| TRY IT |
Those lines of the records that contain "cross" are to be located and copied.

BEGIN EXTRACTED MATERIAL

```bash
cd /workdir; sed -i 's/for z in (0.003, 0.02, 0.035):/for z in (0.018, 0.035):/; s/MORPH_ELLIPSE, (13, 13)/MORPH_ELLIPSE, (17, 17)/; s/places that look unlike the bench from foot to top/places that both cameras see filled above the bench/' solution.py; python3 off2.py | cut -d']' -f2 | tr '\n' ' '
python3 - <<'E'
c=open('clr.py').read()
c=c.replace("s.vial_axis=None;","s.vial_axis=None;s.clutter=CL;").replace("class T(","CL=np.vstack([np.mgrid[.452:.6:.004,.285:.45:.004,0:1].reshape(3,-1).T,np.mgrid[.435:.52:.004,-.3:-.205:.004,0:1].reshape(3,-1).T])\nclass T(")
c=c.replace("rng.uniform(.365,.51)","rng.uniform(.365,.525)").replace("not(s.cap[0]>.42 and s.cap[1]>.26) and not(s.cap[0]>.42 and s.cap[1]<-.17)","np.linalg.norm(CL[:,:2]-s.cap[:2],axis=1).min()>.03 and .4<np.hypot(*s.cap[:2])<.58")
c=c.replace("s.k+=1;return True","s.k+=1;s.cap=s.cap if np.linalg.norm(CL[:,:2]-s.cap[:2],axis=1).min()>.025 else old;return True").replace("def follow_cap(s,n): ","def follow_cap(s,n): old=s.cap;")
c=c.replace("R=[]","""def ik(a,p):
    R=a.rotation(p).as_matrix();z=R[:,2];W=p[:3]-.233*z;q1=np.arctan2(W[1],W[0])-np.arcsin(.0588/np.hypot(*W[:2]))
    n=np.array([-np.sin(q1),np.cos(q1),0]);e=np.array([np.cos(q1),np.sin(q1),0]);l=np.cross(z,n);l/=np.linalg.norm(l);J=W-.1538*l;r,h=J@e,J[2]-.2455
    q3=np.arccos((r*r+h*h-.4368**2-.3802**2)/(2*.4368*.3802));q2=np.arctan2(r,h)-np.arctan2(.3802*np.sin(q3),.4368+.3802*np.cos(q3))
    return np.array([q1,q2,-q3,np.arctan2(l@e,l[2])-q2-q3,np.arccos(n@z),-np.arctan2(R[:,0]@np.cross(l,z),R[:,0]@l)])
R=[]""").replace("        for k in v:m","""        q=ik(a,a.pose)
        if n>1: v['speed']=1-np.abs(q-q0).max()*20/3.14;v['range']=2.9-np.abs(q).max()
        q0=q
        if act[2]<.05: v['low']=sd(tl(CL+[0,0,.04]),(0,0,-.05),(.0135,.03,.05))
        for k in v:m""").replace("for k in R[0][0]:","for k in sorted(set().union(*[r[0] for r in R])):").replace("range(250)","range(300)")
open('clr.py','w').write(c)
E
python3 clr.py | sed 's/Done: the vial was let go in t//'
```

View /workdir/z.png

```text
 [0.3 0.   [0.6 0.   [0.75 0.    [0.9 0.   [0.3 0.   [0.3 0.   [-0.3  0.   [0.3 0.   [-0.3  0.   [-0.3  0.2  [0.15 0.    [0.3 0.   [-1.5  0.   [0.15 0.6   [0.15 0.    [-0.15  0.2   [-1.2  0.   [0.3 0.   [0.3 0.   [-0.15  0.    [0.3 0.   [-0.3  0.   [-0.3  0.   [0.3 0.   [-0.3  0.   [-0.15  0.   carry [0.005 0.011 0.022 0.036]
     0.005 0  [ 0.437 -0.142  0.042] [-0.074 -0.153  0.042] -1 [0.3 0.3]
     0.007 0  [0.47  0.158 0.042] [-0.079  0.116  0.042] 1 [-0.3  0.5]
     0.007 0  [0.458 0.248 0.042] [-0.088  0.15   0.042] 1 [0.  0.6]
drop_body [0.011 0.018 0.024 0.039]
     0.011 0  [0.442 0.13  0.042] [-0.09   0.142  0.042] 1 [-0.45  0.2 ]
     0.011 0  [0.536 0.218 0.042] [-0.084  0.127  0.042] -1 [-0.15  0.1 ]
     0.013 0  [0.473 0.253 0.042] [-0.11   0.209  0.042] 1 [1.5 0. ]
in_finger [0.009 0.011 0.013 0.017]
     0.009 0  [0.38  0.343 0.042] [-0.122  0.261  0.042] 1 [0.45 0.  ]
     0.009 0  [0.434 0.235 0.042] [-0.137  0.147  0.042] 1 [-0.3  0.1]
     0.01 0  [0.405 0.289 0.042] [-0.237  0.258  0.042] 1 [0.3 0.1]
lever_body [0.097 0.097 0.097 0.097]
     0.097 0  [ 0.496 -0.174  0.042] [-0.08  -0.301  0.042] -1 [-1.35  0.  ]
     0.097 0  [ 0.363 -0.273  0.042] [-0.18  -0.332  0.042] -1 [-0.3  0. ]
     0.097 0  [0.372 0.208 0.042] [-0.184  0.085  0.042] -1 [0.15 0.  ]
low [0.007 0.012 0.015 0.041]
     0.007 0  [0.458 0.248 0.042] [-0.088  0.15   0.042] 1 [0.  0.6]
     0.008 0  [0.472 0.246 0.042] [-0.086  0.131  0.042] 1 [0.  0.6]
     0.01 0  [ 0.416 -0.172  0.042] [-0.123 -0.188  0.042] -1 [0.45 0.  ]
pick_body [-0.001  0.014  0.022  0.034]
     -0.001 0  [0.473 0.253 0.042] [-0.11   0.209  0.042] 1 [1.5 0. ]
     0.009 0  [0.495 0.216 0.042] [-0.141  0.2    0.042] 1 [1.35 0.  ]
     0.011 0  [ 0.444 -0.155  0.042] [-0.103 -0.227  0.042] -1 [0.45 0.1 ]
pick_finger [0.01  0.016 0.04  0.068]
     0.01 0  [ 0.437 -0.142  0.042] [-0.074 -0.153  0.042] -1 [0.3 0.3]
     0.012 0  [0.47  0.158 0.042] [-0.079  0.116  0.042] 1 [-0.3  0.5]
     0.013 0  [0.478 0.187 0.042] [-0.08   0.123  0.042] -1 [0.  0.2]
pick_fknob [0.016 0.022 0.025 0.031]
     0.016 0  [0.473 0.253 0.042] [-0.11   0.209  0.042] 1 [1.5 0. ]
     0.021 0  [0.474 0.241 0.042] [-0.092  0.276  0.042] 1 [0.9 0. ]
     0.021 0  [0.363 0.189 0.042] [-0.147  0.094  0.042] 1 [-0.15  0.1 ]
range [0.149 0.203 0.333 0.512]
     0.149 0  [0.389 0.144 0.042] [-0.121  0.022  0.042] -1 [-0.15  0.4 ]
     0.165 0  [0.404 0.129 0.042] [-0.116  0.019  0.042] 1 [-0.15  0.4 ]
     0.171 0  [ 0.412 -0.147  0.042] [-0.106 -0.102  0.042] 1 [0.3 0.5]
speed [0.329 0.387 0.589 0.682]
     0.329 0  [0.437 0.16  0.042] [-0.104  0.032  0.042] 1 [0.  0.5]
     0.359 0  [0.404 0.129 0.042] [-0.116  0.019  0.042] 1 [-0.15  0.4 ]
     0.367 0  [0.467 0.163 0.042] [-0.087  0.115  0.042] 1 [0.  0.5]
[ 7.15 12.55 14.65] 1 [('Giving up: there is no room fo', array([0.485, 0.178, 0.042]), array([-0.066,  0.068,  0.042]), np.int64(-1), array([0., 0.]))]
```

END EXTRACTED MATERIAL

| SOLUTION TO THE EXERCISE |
    n=np.array([-np.sin(q1),np.cos(q1),0]);e=np.array([np.cos(q1),np.sin(q1),0]);l=np.cross(z,n);l/=np.linalg.norm(l);J=W-.1538*l;r,h=J@e,J[2]-.2455
    return np.array([q1,q2,-q3,np.arctan2(l@e,l[2])-q2-q3,np.arccos(n@z),-np.arctan2(R[:,0]@np.cross(l,z),R[:,0]@l)])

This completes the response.